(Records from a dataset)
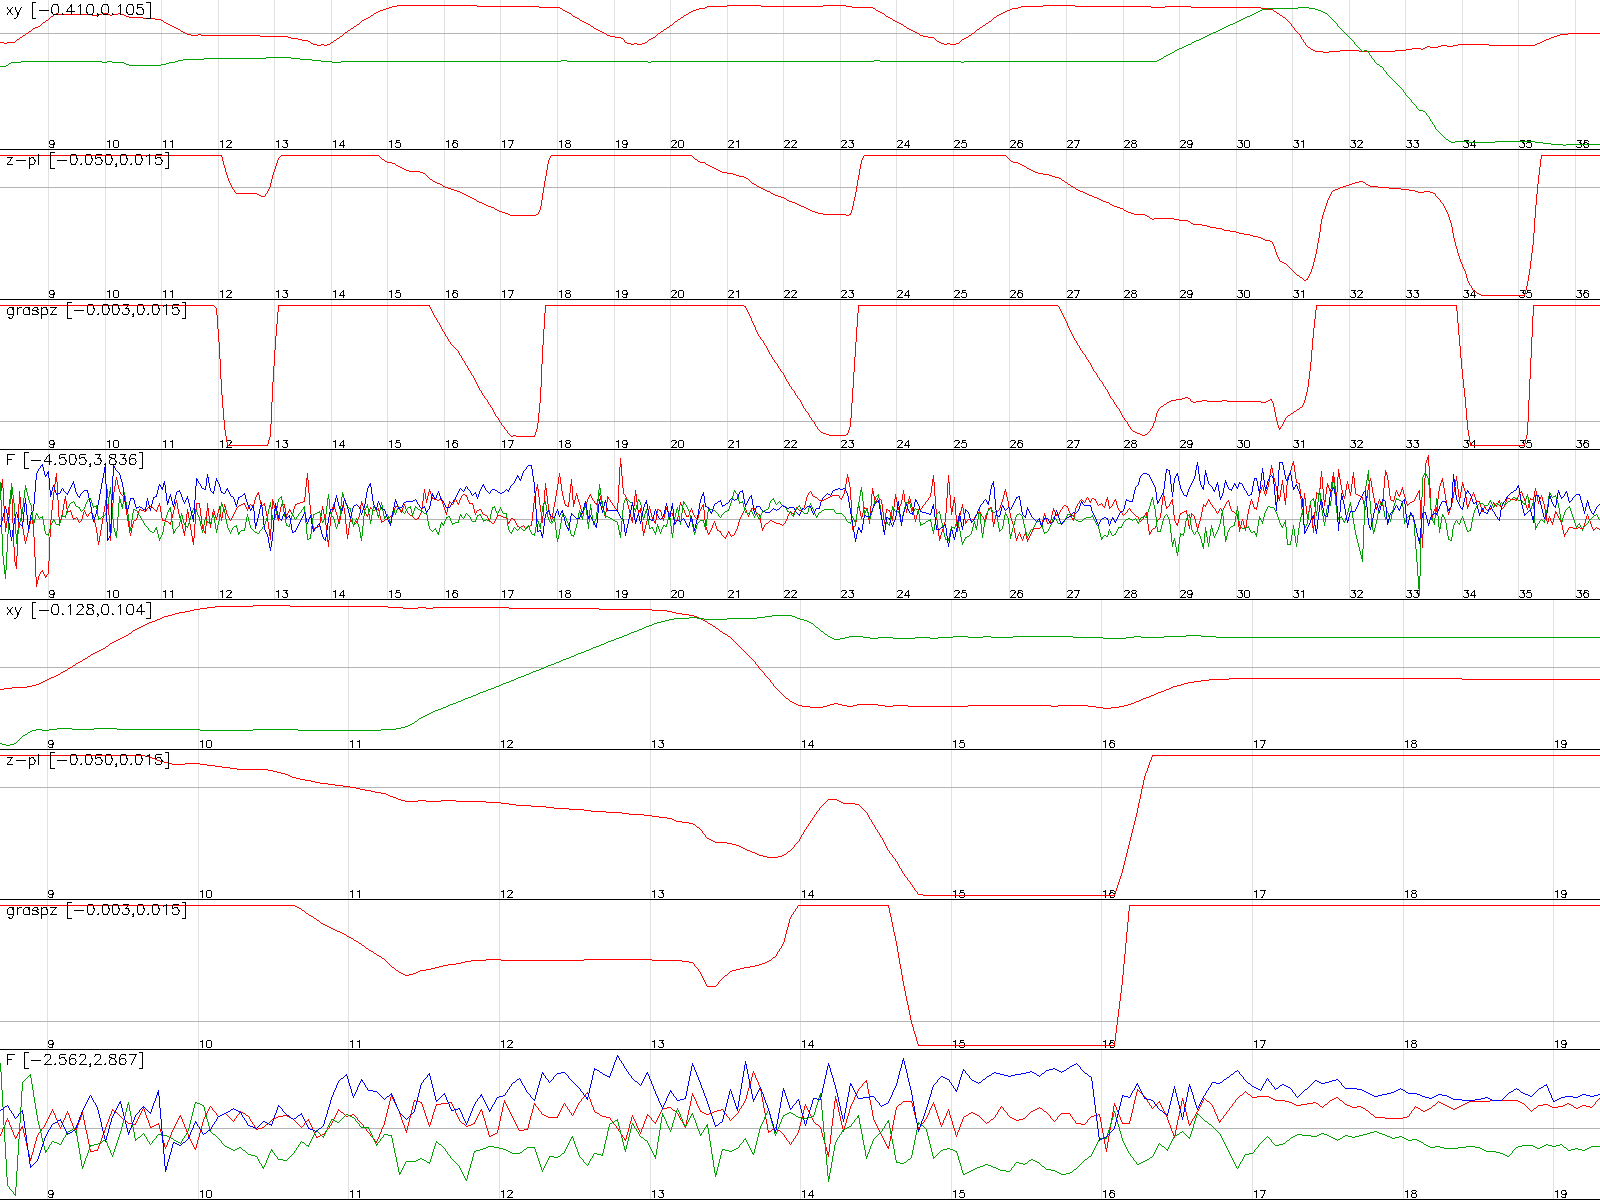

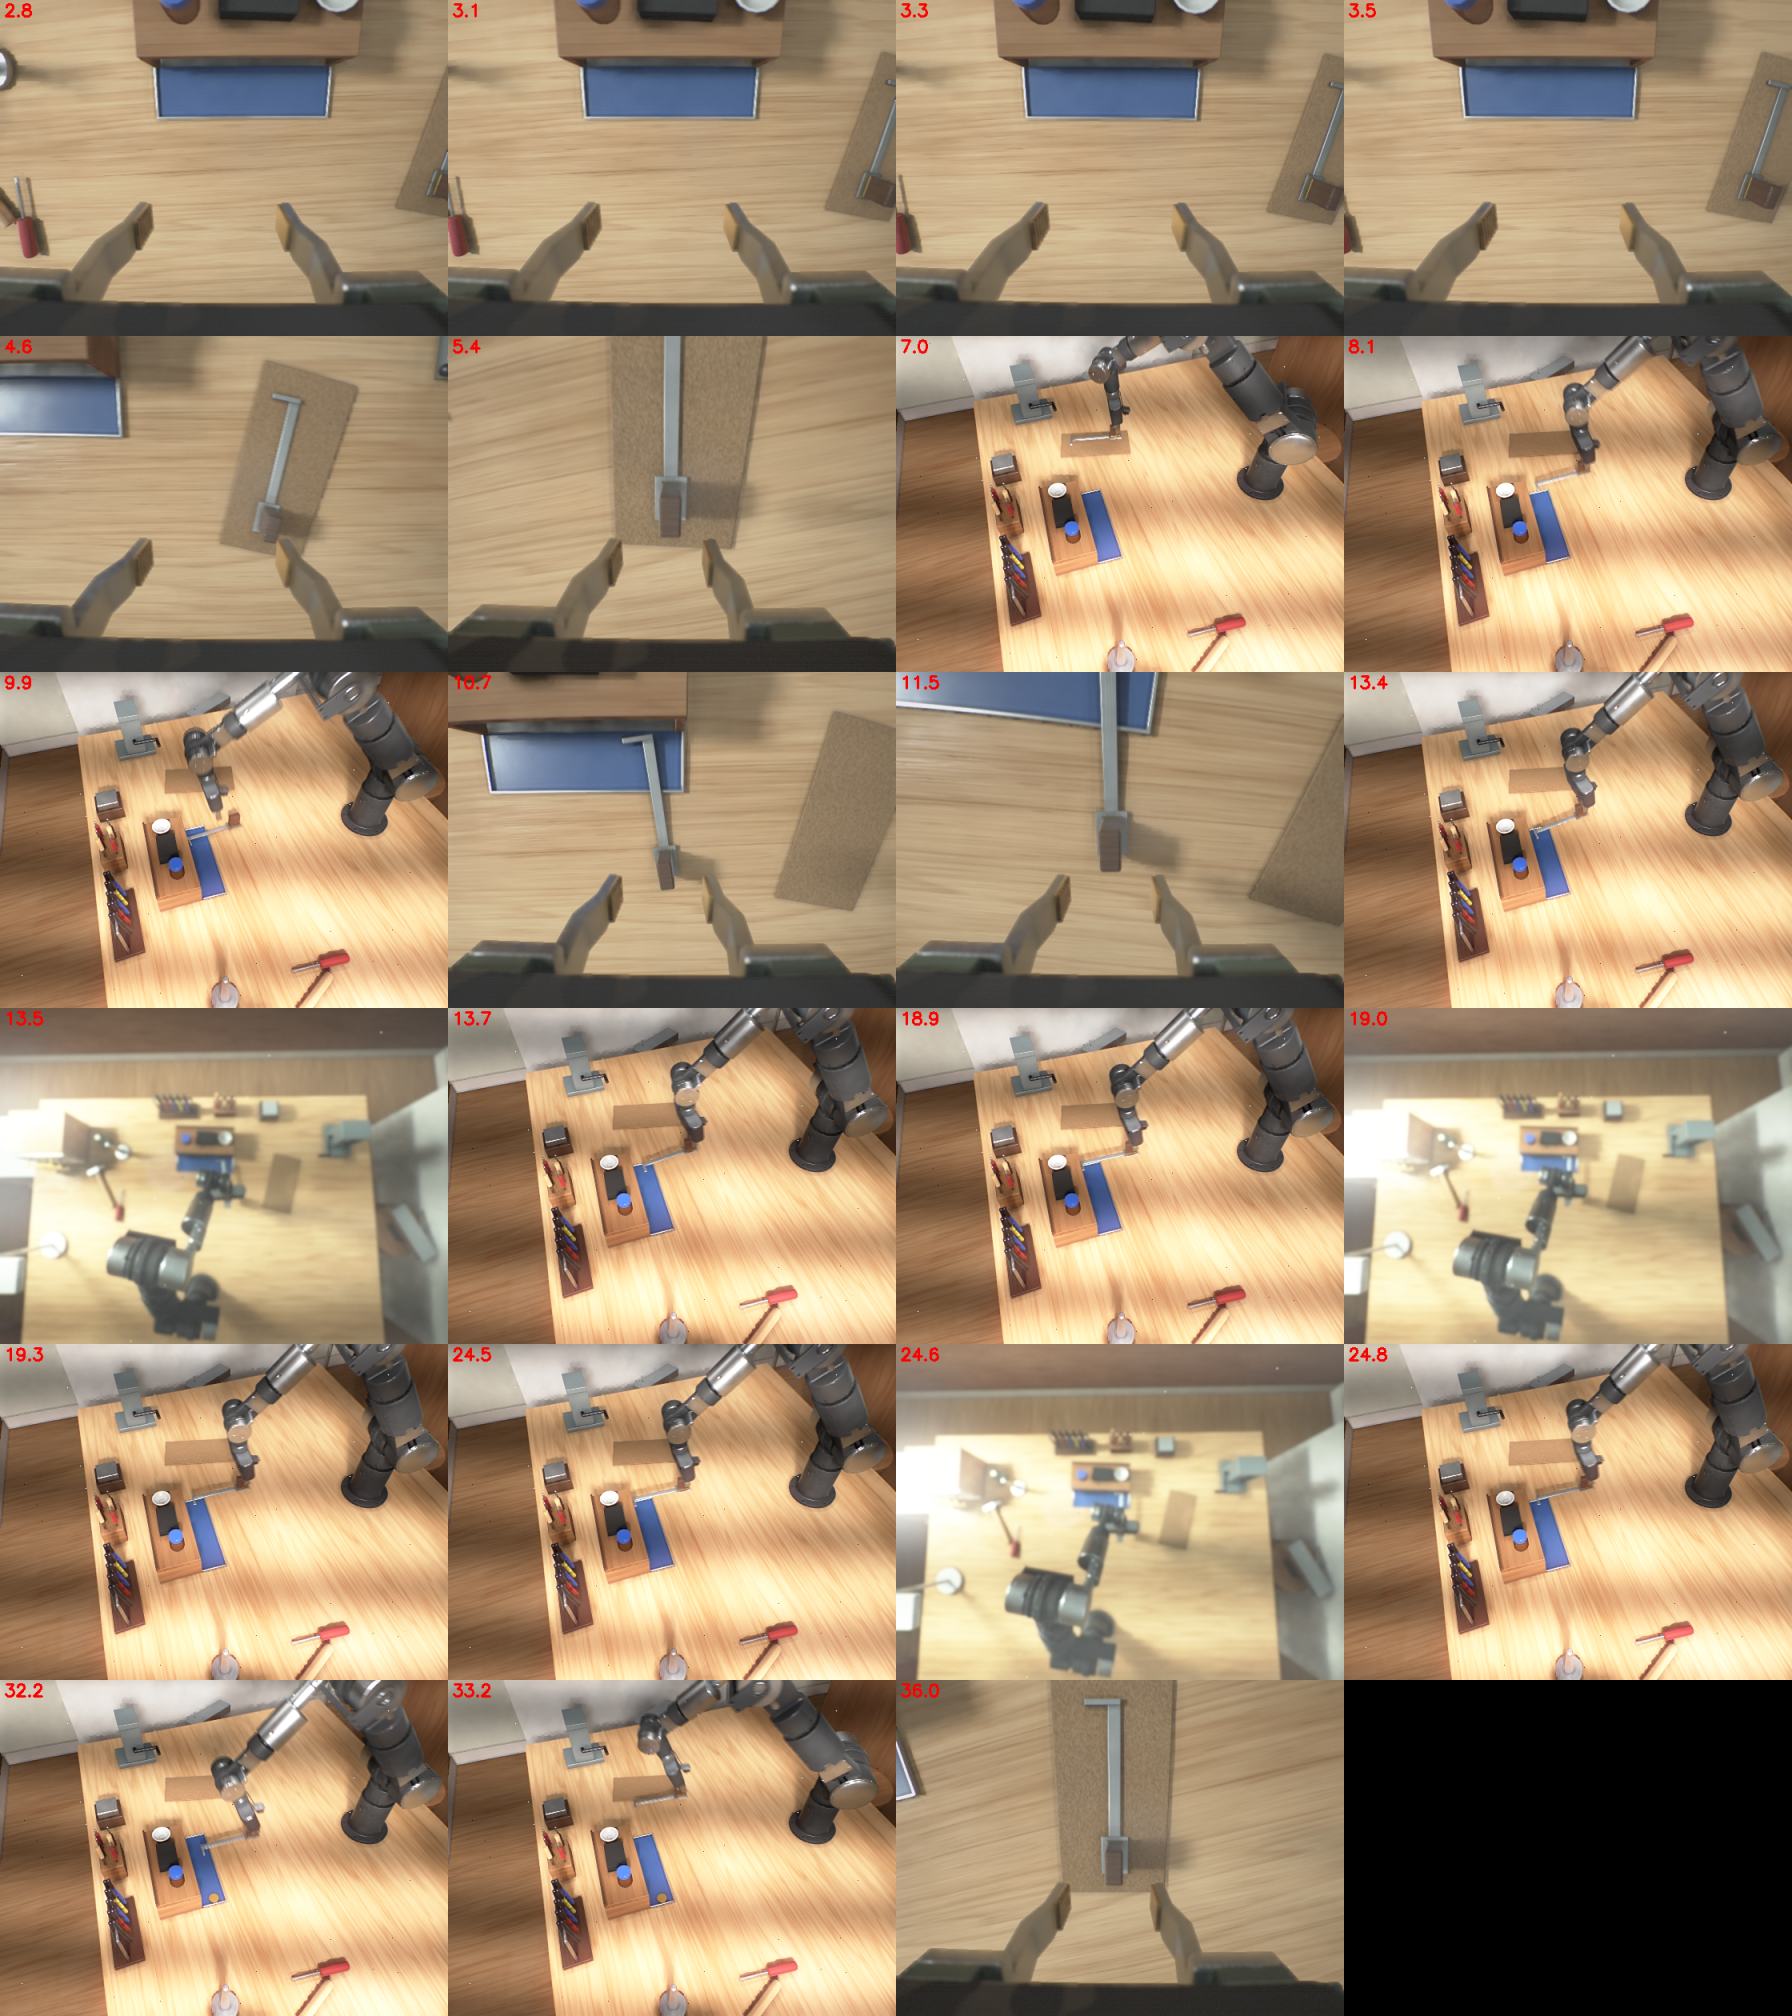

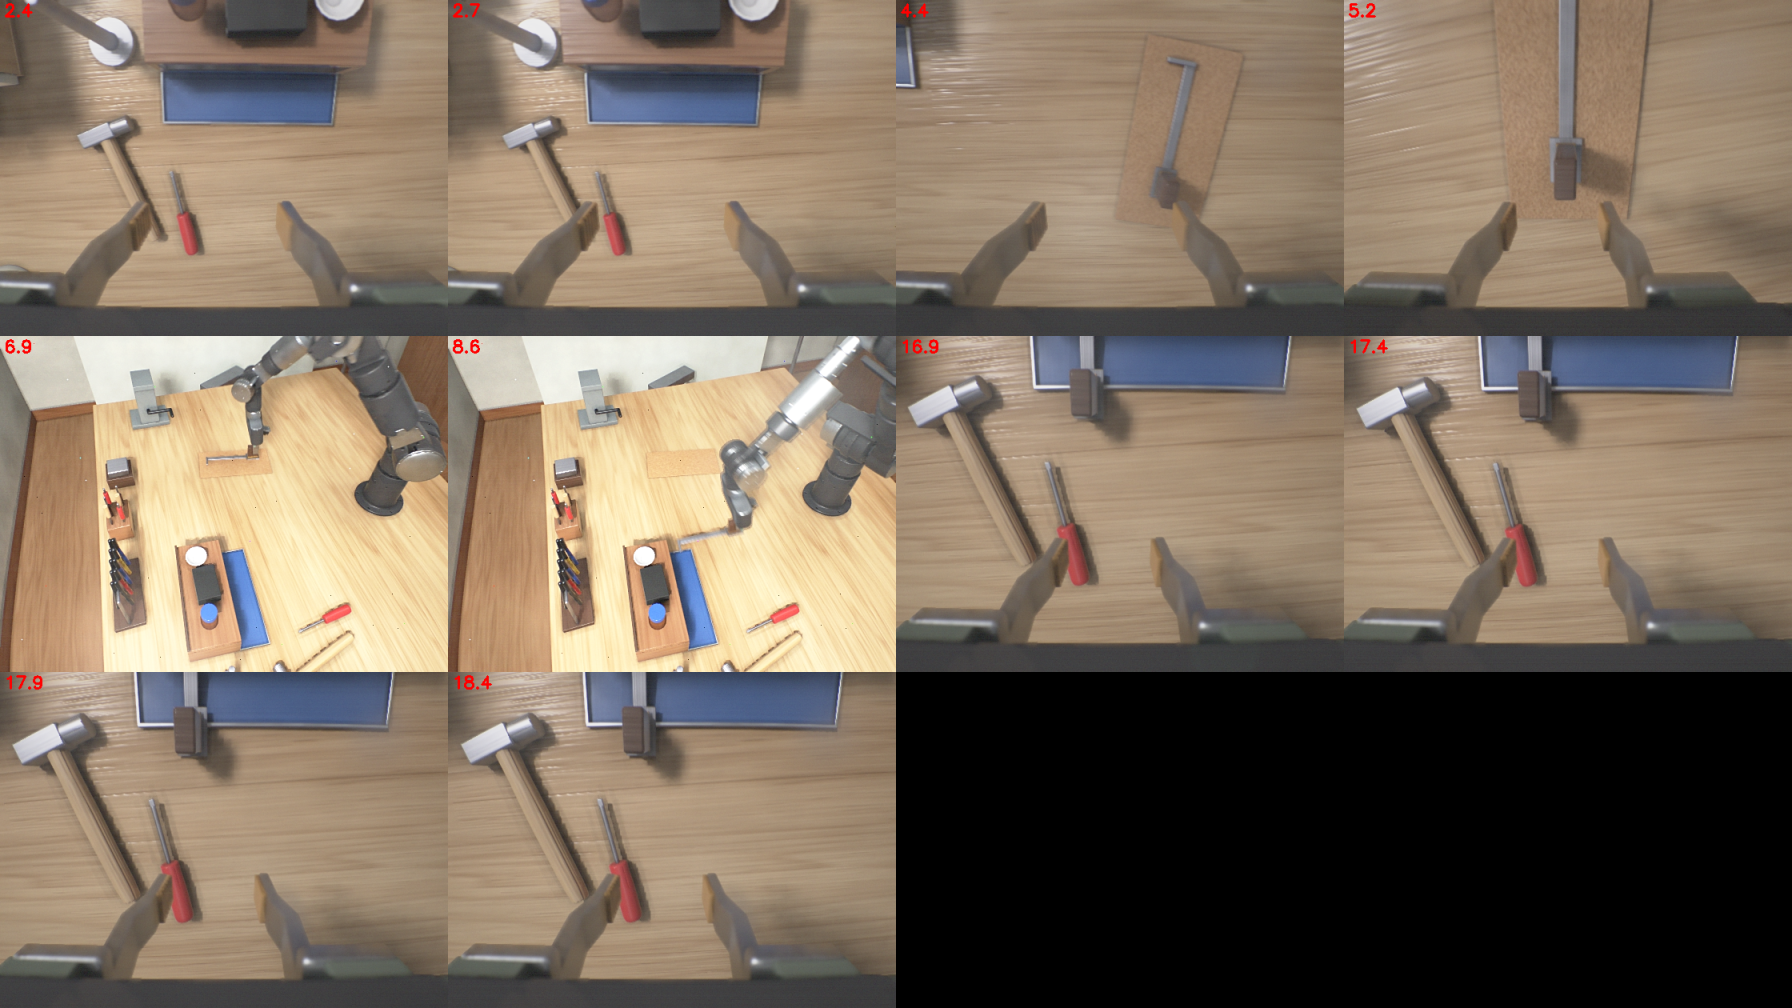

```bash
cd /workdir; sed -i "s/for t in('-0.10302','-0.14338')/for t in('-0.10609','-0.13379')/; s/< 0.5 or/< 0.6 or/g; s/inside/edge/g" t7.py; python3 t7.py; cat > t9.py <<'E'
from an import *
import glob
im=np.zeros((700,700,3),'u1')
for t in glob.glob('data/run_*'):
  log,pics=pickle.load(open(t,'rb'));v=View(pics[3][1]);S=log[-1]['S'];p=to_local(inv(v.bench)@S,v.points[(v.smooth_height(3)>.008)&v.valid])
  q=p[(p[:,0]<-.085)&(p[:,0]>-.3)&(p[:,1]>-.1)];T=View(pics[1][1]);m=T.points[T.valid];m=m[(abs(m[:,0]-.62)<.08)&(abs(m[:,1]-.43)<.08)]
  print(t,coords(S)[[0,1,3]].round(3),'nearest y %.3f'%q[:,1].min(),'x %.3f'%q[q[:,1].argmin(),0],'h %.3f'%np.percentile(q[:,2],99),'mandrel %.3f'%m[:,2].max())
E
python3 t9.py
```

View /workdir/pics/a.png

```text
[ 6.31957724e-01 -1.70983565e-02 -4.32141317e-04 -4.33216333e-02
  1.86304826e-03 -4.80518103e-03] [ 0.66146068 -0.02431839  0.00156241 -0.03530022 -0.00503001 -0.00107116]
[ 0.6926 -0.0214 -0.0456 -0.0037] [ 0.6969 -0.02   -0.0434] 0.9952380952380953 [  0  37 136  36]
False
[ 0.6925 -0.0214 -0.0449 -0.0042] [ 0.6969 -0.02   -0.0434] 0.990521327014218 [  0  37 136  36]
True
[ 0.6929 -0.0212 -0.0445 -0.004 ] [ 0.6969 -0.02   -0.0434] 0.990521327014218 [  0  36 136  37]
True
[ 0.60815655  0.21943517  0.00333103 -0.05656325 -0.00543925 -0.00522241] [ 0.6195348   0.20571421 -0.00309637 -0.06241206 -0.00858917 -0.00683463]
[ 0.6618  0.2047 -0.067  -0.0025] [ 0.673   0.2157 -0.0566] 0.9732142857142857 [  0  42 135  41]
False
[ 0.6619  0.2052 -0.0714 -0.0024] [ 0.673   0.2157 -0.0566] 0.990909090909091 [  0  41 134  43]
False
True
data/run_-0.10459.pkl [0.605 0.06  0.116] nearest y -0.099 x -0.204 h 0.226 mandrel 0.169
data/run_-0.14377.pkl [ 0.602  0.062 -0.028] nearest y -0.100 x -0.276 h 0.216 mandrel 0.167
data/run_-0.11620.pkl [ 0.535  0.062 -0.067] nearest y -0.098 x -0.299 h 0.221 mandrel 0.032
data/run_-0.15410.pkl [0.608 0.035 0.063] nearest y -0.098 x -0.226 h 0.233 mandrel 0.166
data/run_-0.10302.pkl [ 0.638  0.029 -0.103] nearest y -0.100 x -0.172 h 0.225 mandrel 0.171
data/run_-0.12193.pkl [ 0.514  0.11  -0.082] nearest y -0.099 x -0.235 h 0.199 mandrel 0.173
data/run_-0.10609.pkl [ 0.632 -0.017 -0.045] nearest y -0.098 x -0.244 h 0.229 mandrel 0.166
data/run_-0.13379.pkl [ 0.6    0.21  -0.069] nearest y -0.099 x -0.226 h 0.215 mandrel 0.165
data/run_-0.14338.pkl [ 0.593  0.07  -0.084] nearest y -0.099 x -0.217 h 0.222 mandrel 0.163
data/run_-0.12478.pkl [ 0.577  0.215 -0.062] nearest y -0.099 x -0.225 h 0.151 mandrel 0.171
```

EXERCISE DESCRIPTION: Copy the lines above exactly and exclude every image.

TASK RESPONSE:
```bash
cd /workdir; sed -i "s/for t in('-0.10302','-0.14338')/for t in('-0.10609','-0.13379')/; s/< 0.5 or/< 0.6 or/g; s/inside/edge/g" t7.py; python3 t7.py; cat > t9.py <<'E'
from an import *
import glob
im=np.zeros((700,700,3),'u1')
for t in glob.glob('data/run_*'):
  log,pics=pickle.load(open(t,'rb'));v=View(pics[3][1]);S=log[-1]['S'];p=to_local(inv(v.bench)@S,v.points[(v.smooth_height(3)>.008)&v.valid])
  q=p[(p[:,0]<-.085)&(p[:,0]>-.3)&(p[:,1]>-.1)];T=View(pics[1][1]);m=T.points[T.valid];m=m[(abs(m[:,0]-.62)<.08)&(abs(m[:,1]-.43)<.08)]
  print(t,coords(S)[[0,1,3]].round(3),'nearest y %.3f'%q[:,1].min(),'x %.3f'%q[q[:,1].argmin(),0],'h %.3f'%np.percentile(q[:,2],99),'mandrel %.3f'%m[:,2].max())
E
python3 t9.py
```

View /workdir/pics/a.png

```text
[ 6.31957724e-01 -1.70983565e-02 -4.32141317e-04 -4.33216333e-02
  1.86304826e-03 -4.80518103e-03] [ 0.66146068 -0.02431839  0.00156241 -0.03530022 -0.00503001 -0.00107116]
[ 0.6926 -0.0214 -0.0456 -0.0037] [ 0.6969 -0.02   -0.0434] 0.9952380952380953 [  0  37 136  36]
False
[ 0.6925 -0.0214 -0.0449 -0.0042] [ 0.6969 -0.02   -0.0434] 0.990521327014218 [  0  37 136  36]
True
[ 0.6929 -0.0212 -0.0445 -0.004 ] [ 0.6969 -0.02   -0.0434] 0.990521327014218 [  0  36 136  37]
True
[ 0.60815655  0.21943517  0.00333103 -0.05656325 -0.00543925 -0.00522241] [ 0.6195348   0.20571421 -0.00309637 -0.06241206 -0.00858917 -0.00683463]
[ 0.6618  0.2047 -0.067  -0.0025] [ 0.673   0.2157 -0.0566] 0.9732142857142857 [  0  42 135  41]
False
[ 0.6619  0.2052 -0.0714 -0.0024] [ 0.673   0.2157 -0.0566] 0.990909090909091 [  0  41 134  43]
False
True
data/run_-0.10459.pkl [0.605 0.06  0.116] nearest y -0.099 x -0.204 h 0.226 mandrel 0.169
data/run_-0.14377.pkl [ 0.602  0.062 -0.028] nearest y -0.100 x -0.276 h 0.216 mandrel 0.167
data/run_-0.11620.pkl [ 0.535  0.062 -0.067] nearest y -0.098 x -0.299 h 0.221 mandrel 0.032
data/run_-0.15410.pkl [0.608 0.035 0.063] nearest y -0.098 x -0.226 h 0.233 mandrel 0.166
data/run_-0.10302.pkl [ 0.638  0.029 -0.103] nearest y -0.100 x -0.172 h 0.225 mandrel 0.171
data/run_-0.12193.pkl [ 0.514  0.11  -0.082] nearest y -0.099 x -0.235 h 0.199 mandrel 0.173
data/run_-0.10609.pkl [ 0.632 -0.017 -0.045] nearest y -0.098 x -0.244 h 0.229 mandrel 0.166
data/run_-0.13379.pkl [ 0.6    0.21  -0.069] nearest y -0.099 x -0.226 h 0.215 mandrel 0.165
data/run_-0.14338.pkl [ 0.593  0.07  -0.084] nearest y -0.099 x -0.217 h 0.222 mandrel 0.163
data/run_-0.12478.pkl [ 0.577  0.215 -0.062] nearest y -0.099 x -0.225 h 0.151 mandrel 0.171
```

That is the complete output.